His early books, based on these adventures, brought him immediate success. By 1850, he was married, owned a farm near Pittsfield, Massachusetts, and was neighbors with Nathaniel Hawthorne. During this period, he wrote his masterpiece, Moby-Dick.
Literary success waned as Melville’s complex work began to alienate readers. After a visit to the Holy Land in 1857, he shifted from prose fiction to poetry. In 1863, he moved back to New York City, where he worked as a deputy inspector in the Custom House from 1866 to 1885. He died in New York City in 1891. His unfinished prose work, Billy Budd, Sailor, was rediscovered and published in 1924.
Andrew Delbanco was born in 1952. He is the Julian Clarence Levi Professor in the Humanities at Columbia University and has lectured extensively in the United States and abroad. Delbanco frequently writes about American culture for national journals and papers. His previous works include The Death of Satan, Required Reading, A New England Anthology, and The Puritan Ordeal, which won the 1990 Lionel Trilling Award. He lives in New York City with his wife and two children.

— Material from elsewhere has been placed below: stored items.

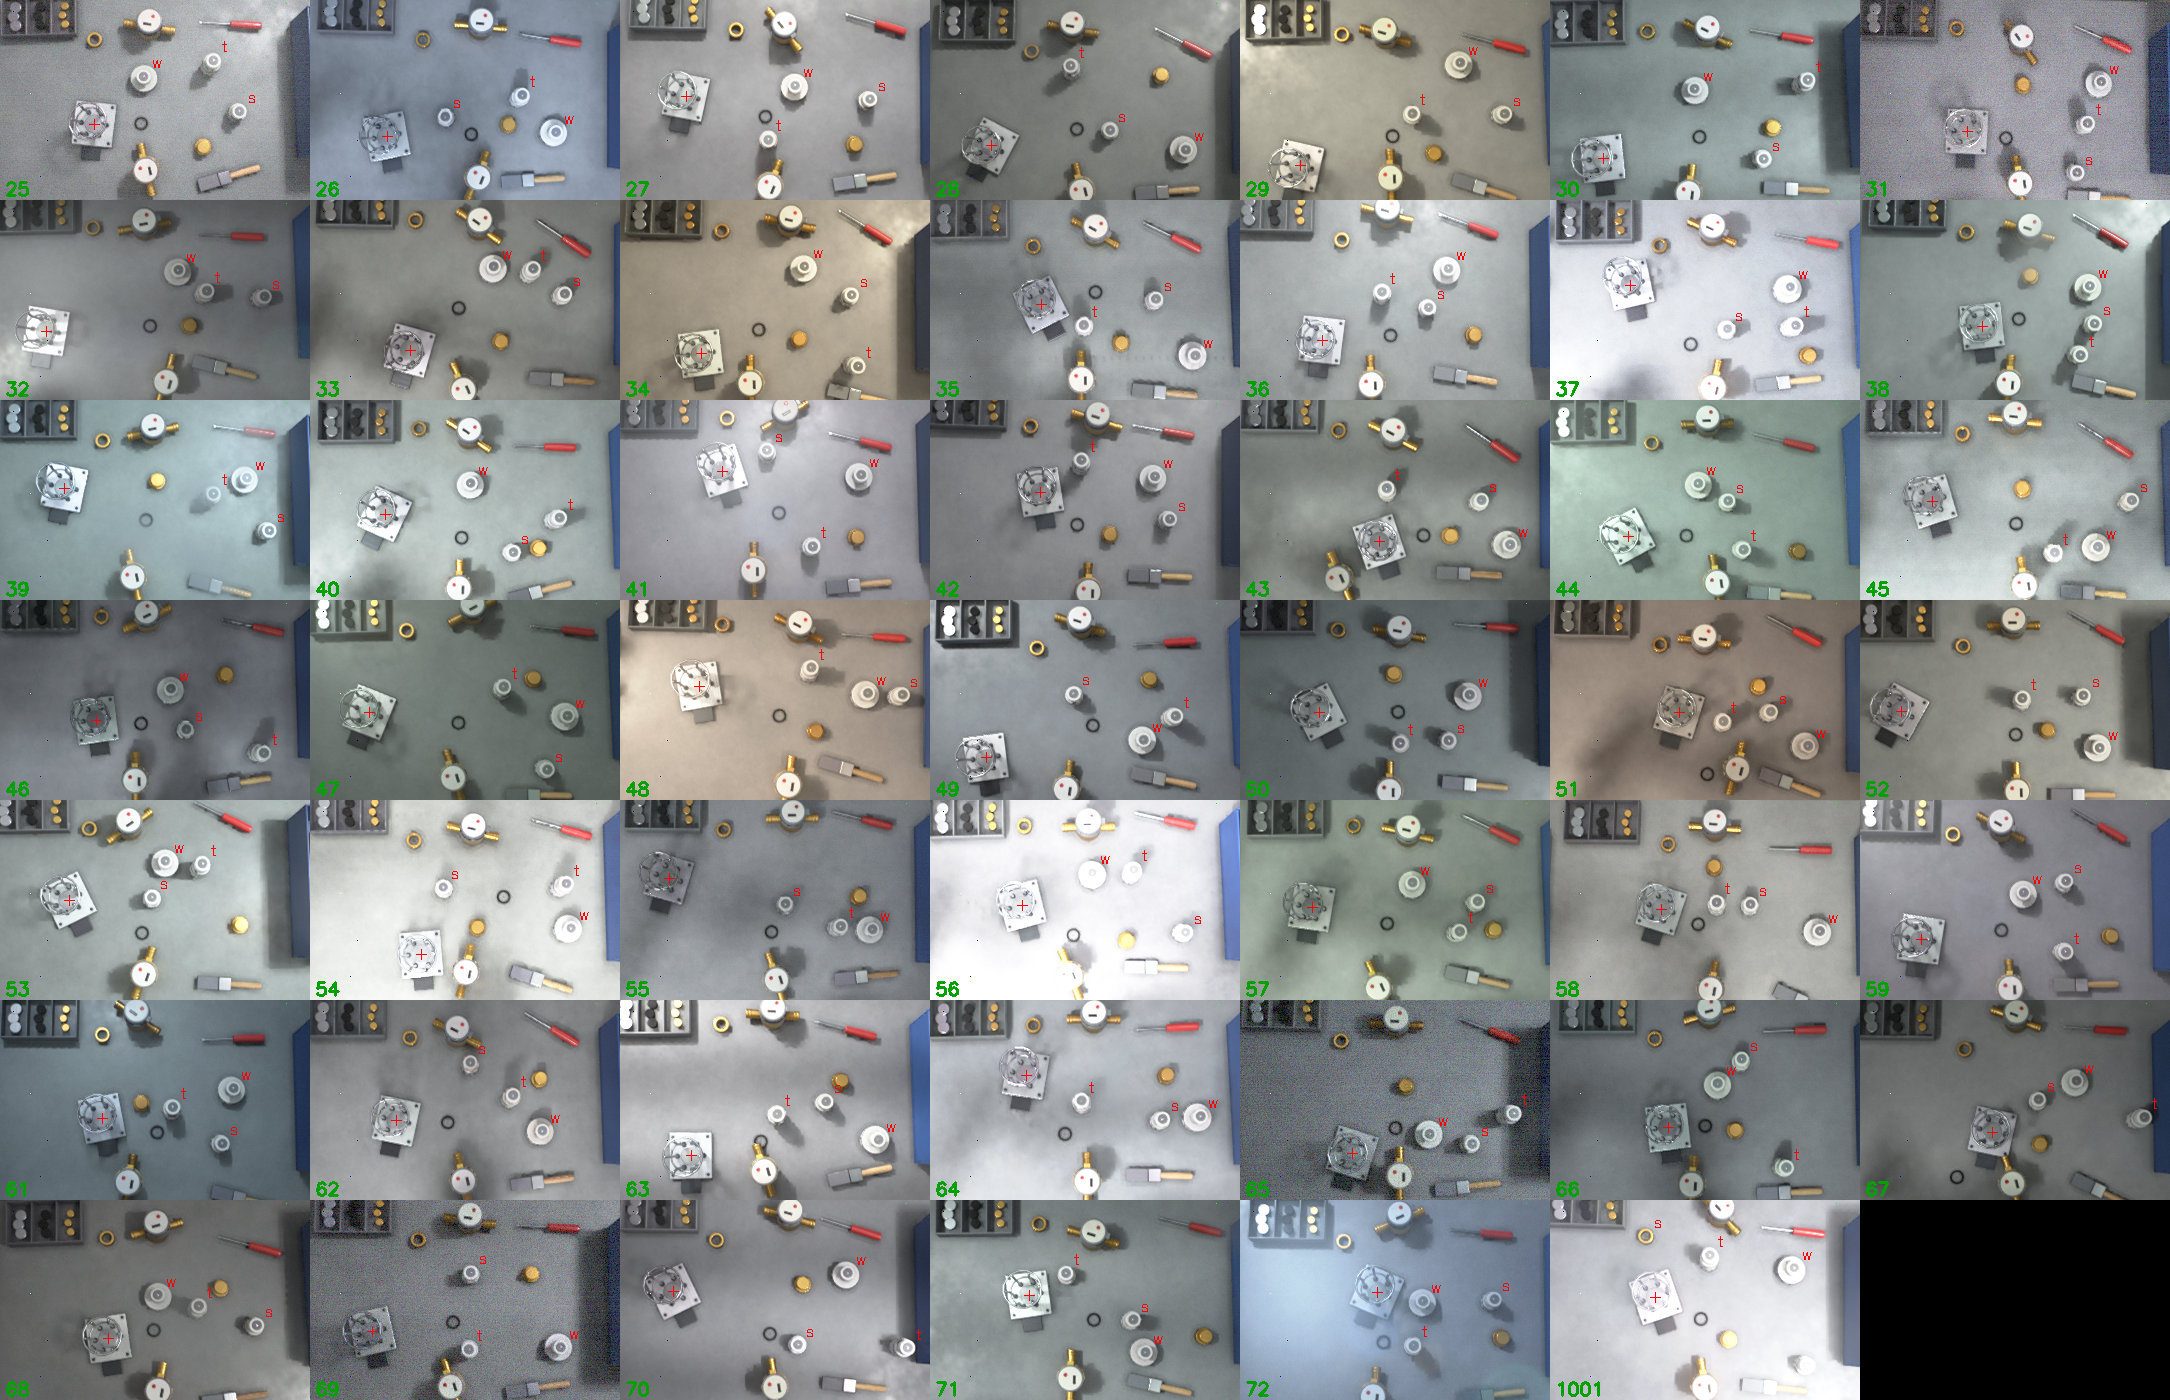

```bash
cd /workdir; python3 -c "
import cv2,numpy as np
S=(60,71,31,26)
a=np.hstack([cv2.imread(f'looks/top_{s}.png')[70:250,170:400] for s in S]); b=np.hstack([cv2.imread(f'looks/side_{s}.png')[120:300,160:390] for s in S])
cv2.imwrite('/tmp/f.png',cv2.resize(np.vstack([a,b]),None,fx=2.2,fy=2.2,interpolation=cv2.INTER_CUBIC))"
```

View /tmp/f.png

Tom Quirk is the Catherine Paine Middlebush Professor of English at the University of Missouri-Columbia. He has edited Penguin Classics editions of Mark Twain’s Tales, Speeches, Essays, and Sketches and Ambrose Bierce’s Tales of Soldiers and Civilians and Other Stories. He also co-edited The Portable American Realism Reader. His other books include Coming to Grips with Huckleberry Finn, Mark Twain: A Study of the Short Fiction, and Nothing Abstract: Investigations in the American Literary Imagination.